Early prediction of the general Bac average is an effective way to determine student performance and make decisions if a student needs reinforcement courses, supports and has to work harder to be pass. To this end, we present a predictive analysis methodology of performance of students enrolled in Bac at H.E.K high school in Morocco based on the machine learning algorithm.

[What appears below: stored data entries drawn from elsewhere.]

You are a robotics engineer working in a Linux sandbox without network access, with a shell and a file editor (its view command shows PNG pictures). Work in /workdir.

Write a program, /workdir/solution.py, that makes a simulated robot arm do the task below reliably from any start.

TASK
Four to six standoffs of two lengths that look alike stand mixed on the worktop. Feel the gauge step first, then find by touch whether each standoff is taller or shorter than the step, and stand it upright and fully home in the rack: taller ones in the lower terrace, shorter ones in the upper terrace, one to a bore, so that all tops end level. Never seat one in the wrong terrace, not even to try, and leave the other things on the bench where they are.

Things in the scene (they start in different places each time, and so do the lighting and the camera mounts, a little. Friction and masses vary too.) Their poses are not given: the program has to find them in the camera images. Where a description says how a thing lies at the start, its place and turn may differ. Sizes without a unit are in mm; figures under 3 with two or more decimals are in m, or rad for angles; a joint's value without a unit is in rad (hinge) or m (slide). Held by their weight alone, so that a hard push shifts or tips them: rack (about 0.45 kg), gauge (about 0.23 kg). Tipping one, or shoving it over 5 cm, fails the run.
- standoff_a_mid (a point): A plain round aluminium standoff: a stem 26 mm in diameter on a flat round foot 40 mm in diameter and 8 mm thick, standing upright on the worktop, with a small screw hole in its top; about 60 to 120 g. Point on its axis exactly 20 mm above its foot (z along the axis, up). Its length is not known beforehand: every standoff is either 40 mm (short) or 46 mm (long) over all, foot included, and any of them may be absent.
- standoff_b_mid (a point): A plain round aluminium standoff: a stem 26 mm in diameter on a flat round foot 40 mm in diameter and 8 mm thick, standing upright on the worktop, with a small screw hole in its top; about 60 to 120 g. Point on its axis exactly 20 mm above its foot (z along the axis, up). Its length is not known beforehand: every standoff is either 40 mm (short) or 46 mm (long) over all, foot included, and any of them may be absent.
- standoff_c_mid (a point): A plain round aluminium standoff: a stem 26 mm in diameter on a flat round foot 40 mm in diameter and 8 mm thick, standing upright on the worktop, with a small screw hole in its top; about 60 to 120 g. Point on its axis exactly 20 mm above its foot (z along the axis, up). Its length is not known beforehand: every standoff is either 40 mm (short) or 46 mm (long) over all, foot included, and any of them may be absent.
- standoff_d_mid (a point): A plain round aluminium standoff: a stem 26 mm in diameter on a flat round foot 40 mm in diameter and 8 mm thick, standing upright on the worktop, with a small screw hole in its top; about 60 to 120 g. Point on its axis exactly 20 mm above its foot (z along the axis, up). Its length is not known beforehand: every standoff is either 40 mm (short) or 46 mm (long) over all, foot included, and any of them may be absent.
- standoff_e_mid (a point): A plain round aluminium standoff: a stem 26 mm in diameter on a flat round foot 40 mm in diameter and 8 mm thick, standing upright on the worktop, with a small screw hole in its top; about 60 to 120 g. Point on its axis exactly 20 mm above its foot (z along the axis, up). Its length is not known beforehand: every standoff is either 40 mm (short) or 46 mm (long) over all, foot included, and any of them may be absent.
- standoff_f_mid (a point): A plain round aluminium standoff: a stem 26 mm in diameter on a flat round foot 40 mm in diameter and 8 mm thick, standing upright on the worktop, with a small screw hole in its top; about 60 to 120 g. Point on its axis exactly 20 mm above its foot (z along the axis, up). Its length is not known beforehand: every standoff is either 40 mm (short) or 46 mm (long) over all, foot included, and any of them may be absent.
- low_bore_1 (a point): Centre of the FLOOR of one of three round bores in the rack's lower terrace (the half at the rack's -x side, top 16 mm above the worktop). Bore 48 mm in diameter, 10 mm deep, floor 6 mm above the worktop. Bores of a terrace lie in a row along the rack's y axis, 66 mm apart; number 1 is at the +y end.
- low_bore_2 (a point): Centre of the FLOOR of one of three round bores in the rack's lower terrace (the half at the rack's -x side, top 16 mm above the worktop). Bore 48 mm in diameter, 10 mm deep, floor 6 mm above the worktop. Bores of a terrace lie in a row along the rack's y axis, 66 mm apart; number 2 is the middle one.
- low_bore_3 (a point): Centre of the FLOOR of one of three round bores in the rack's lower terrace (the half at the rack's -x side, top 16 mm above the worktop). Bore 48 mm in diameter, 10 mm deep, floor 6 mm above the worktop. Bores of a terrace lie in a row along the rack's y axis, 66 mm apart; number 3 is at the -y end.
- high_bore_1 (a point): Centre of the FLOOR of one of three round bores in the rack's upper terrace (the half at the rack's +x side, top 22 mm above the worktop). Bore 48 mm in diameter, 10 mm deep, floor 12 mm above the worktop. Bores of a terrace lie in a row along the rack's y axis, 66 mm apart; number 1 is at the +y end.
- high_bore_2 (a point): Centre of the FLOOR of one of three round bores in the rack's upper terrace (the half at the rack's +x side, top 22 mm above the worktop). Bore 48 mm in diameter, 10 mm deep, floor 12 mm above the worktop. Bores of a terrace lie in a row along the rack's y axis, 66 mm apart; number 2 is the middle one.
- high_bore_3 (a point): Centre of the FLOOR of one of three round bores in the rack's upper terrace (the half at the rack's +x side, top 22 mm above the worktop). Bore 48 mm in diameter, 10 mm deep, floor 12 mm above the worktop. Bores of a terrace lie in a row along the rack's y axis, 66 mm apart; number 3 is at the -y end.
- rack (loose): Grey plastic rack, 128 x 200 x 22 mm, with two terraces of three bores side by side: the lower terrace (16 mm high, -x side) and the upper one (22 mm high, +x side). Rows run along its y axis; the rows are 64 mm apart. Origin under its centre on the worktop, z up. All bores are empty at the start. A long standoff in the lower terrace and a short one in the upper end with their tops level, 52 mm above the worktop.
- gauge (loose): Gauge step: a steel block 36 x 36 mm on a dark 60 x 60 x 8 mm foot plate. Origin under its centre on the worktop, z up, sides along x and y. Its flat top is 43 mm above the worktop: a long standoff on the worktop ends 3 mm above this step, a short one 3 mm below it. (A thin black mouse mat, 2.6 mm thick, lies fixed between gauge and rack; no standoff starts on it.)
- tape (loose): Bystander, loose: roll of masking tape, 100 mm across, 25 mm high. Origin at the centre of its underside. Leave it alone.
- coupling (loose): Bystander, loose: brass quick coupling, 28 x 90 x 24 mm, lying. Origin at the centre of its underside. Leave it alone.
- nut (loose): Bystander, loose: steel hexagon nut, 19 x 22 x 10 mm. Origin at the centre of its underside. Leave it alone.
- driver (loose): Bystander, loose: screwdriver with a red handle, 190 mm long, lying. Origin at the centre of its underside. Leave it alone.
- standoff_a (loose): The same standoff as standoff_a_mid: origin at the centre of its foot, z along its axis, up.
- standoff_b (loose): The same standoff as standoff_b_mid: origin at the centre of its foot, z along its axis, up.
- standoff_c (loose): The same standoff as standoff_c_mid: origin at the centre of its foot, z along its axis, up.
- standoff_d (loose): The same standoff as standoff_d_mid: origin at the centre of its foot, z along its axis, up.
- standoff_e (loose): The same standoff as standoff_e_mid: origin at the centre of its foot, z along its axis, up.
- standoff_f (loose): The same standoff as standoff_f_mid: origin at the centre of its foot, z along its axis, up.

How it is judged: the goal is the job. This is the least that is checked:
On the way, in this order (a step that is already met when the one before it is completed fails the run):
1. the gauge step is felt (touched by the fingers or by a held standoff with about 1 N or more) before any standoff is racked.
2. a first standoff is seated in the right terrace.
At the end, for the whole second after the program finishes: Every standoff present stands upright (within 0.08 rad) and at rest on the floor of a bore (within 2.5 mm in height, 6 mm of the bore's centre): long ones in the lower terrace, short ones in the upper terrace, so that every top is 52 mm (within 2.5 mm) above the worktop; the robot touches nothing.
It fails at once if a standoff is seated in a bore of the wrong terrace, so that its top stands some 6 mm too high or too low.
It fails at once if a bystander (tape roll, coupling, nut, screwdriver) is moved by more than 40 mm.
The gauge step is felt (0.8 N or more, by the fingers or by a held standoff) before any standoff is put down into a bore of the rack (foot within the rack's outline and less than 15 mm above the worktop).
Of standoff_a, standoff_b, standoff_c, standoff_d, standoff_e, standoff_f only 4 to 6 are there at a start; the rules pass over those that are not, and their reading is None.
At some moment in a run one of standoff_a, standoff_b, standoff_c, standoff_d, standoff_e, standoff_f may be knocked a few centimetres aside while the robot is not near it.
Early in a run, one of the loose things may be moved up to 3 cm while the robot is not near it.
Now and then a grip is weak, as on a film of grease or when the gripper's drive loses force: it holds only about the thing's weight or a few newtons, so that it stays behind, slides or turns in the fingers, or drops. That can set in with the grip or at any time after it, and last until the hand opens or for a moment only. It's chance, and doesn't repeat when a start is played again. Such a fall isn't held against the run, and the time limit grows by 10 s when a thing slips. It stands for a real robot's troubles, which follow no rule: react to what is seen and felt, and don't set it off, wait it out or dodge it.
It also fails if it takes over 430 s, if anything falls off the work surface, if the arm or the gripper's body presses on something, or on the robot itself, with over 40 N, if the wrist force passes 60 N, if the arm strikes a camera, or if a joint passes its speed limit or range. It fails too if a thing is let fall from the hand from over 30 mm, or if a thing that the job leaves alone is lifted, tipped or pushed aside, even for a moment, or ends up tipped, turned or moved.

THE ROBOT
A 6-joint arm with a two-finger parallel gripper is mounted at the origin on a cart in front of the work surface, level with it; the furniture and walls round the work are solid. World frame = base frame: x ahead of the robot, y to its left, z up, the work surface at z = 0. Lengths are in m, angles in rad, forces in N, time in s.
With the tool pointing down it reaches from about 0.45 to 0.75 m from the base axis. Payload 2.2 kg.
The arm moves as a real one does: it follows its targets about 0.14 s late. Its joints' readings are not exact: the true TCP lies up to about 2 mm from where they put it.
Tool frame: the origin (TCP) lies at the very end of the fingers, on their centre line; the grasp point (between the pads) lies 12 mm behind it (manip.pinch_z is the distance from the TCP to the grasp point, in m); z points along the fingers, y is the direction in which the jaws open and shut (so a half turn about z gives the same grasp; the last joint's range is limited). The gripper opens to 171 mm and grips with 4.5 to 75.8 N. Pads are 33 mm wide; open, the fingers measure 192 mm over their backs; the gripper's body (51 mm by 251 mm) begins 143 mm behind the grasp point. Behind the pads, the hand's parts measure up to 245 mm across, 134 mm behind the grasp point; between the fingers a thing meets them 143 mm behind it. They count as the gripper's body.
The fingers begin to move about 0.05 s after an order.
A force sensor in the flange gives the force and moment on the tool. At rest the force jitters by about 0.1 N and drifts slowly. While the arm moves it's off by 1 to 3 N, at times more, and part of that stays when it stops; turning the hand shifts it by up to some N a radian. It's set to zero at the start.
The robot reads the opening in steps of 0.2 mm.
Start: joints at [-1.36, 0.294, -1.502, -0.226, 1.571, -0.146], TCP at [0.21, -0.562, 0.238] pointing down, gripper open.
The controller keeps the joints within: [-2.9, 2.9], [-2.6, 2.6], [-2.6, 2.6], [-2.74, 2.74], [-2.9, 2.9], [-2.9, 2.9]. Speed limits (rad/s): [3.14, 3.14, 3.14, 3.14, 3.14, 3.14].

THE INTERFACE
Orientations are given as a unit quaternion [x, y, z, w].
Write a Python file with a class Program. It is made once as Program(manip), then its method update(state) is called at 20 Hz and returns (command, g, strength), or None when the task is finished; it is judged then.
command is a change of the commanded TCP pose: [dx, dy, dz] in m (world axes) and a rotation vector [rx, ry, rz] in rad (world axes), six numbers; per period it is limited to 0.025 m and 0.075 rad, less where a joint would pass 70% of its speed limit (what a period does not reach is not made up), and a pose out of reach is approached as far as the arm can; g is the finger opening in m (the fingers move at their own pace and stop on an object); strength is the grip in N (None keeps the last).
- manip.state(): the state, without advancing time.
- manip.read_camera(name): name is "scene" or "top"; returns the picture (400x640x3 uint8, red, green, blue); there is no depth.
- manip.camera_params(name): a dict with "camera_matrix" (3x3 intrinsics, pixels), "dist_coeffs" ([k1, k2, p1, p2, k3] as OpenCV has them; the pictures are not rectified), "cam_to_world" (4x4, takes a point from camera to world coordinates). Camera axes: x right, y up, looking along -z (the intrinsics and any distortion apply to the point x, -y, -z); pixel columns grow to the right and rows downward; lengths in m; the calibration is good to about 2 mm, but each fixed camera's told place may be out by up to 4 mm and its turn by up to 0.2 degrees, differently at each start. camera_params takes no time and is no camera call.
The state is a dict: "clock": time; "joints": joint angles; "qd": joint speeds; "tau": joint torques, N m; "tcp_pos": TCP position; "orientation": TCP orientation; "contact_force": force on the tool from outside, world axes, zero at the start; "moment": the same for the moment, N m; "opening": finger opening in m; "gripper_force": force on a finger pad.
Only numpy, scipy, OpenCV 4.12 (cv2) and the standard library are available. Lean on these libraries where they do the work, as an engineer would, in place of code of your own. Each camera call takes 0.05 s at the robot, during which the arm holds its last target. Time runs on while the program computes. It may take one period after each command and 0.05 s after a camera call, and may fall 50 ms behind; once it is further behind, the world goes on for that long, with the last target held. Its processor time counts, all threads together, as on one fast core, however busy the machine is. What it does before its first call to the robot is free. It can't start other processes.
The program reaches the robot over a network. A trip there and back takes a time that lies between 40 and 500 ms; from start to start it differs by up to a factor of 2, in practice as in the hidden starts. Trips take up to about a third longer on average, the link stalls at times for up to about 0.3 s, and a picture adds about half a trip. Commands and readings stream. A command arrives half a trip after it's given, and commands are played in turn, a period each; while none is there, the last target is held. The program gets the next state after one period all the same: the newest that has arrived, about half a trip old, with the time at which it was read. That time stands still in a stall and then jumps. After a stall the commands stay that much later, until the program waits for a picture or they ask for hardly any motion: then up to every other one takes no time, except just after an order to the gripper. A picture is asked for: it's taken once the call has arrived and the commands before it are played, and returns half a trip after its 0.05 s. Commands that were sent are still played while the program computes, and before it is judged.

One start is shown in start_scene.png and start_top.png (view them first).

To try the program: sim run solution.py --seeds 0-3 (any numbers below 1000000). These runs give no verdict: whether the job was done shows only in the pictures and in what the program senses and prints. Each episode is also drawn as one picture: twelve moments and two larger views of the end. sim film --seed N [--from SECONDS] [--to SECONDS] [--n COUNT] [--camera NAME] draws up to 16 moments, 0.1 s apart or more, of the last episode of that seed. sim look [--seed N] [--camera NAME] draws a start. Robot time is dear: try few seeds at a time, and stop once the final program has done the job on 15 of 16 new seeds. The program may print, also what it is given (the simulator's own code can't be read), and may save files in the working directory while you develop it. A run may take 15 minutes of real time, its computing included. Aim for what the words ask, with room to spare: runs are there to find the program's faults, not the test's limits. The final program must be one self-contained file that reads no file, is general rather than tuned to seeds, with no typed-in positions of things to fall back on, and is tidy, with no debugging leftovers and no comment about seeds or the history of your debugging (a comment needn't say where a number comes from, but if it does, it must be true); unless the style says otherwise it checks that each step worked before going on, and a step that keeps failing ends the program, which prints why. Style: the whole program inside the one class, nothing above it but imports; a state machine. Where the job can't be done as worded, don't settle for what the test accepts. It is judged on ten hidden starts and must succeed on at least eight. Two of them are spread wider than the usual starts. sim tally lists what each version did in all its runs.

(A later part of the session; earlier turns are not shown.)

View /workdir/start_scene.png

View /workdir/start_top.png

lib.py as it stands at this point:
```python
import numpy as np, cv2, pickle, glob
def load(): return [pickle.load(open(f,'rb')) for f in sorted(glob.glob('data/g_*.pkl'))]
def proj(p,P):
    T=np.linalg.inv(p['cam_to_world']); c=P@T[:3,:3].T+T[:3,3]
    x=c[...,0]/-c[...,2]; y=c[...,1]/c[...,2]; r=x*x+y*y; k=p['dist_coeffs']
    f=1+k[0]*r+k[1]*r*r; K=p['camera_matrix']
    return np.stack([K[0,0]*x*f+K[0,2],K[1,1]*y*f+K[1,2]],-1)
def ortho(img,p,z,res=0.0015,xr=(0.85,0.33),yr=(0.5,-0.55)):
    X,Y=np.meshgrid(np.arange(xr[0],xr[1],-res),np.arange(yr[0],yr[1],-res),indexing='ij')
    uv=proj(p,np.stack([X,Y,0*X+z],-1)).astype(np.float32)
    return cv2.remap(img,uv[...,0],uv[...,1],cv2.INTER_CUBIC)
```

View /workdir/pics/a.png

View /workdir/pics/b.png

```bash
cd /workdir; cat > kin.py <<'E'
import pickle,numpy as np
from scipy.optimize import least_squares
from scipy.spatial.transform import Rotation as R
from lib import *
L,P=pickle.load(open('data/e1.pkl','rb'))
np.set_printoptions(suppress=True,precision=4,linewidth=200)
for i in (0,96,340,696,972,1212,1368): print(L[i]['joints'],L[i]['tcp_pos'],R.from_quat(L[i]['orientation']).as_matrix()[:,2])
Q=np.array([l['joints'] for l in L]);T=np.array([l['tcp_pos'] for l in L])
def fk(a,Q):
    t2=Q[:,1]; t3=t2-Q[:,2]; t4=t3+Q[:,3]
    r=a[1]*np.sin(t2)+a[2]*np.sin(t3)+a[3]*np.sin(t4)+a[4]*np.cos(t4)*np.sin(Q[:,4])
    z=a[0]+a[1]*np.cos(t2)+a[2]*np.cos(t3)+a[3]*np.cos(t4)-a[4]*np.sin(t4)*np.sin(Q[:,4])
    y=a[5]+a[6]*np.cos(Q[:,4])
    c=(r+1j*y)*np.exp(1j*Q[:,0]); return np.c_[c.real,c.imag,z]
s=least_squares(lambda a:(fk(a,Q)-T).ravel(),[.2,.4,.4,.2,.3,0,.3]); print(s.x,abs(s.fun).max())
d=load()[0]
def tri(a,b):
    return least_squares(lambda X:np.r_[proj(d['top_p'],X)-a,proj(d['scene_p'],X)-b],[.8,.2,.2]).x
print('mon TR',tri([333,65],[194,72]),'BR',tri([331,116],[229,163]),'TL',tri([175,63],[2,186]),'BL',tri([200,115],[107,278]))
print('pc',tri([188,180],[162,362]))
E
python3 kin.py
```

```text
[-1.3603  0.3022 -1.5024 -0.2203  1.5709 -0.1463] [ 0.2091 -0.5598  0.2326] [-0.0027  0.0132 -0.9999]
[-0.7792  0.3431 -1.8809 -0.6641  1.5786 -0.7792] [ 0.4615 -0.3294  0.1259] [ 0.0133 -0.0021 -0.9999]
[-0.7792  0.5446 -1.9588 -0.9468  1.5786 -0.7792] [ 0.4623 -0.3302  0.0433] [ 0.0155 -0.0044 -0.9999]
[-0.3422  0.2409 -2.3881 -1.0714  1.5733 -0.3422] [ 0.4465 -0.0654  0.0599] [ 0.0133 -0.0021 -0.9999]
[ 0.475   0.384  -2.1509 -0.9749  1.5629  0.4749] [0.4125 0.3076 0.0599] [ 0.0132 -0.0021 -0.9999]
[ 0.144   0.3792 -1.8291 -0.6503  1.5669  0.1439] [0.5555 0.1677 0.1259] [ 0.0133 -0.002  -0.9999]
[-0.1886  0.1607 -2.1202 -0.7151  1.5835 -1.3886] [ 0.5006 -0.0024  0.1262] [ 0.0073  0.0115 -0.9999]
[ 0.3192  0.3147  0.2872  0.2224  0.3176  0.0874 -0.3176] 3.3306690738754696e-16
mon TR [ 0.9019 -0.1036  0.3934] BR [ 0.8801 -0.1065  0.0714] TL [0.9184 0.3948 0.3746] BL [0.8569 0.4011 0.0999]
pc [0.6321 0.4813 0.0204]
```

The proposed methodology is founded on the CRISP-DM and used a dataset obtained from the Scholar Management System MASSAR. We started by understanding the problem and the data. This phase is an important step and it lasted almost 2 years. In this phase, we presented studies and analyses of students results for the 2016–2017, 2017–2018 and 2018–2019 school years. Subsequently, we constructed our dataset from real data of students enrolled in Bac of the last 3 years. Concerning the modeling step, we used the multivariate Regression machine learning algorithm available in the library scikit-learn v0.20.3 of python. We have developed two models: Model S2 and Model NE that cooperate. The first model predicts the results of the second semester, while the second model allows to predict the results of the national exam. To choose variables from dataset to build our model, we used a correlation matrix between the variables in the dataset. This allowed us to define for each subject the variables with which the correlation is highest and to determine the relationship of influence between the different subjects.

The predictions of the models (Model S2 and Model NE), the grades of students in regional exam and the first semester grades are used to calculate the Grade of Bac. The results of this system have been evaluated in two levels. First level, by calculating the most frequently used metrices such as MAE, RMSE, RAE and RSE and the second level, by a pedagogical committee headed by the headed by the school principal. The results showed that our system can make more accurate predictions of student performance.

In future research, we intend to test our model on other school majors, apply another machine learning algorithm of regression and classification and evaluate our model at the provincial, regional and national level. In the long term, we aim that our model will be incorporated into the School Management System -MASSAR to allow all schools to predict the results of their students and plan actions to improve them.